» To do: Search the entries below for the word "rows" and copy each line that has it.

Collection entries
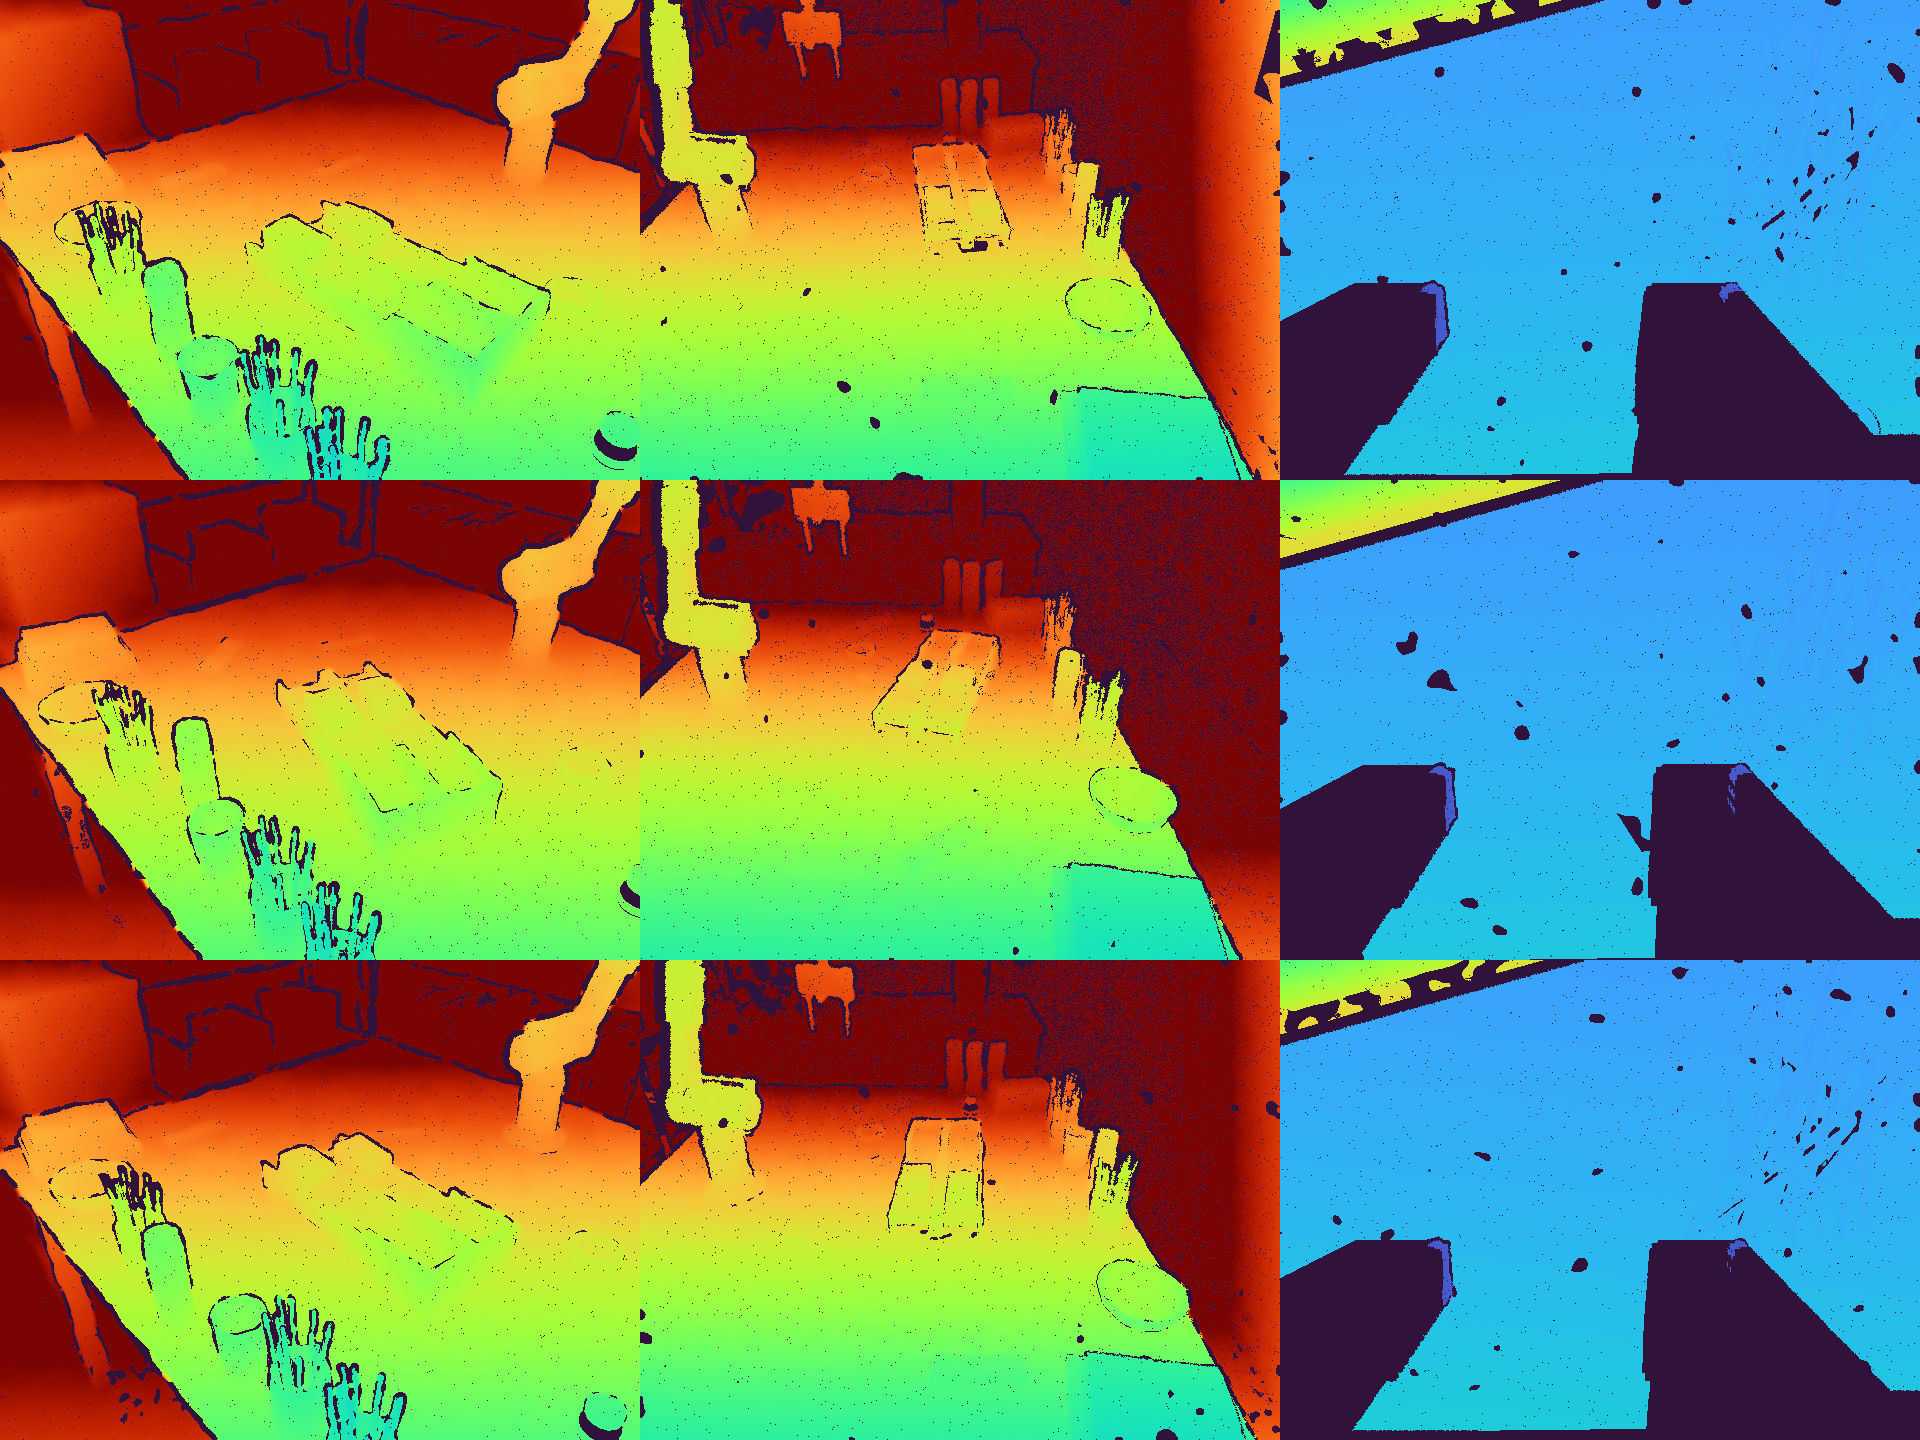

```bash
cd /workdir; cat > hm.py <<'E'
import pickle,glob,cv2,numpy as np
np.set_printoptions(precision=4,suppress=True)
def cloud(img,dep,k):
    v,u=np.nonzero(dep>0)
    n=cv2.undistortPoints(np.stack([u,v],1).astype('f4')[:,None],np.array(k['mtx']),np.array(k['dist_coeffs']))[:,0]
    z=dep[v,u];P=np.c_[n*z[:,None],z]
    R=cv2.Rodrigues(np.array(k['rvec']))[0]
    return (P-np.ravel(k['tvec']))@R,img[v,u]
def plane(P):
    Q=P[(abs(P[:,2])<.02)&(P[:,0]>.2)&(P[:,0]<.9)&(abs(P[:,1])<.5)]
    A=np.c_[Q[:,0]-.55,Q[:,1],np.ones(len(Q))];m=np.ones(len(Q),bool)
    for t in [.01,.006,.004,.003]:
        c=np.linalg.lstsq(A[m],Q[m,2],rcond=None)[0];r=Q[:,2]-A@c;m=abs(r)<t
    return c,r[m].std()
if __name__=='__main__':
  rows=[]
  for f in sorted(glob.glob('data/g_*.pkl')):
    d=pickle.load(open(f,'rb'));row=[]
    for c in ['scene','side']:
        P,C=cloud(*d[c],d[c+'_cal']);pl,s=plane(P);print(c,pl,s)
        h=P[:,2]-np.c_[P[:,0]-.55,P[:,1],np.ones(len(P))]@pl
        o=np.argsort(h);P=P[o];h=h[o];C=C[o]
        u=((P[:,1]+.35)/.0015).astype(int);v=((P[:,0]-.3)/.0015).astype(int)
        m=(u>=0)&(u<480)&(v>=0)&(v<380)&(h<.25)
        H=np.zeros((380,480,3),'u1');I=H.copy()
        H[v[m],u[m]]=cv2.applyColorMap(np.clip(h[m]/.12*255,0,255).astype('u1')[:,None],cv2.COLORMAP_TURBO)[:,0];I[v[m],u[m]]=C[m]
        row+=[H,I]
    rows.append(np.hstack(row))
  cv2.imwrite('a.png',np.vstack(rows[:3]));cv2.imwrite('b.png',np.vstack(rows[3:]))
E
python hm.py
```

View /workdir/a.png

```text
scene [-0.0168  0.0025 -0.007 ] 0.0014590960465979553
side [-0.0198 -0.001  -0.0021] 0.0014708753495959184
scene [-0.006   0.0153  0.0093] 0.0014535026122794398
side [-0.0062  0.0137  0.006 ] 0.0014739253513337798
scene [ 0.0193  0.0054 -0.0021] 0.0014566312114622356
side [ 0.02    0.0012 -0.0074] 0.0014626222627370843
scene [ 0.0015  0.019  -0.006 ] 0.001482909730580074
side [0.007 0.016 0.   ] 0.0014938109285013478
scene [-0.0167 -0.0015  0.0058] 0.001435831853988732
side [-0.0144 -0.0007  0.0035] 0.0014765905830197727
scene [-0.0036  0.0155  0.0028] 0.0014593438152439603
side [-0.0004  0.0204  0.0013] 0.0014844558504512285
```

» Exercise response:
  rows=[]
    rows.append(np.hstack(row))
  cv2.imwrite('a.png',np.vstack(rows[:3]));cv2.imwrite('b.png',np.vstack(rows[3:]))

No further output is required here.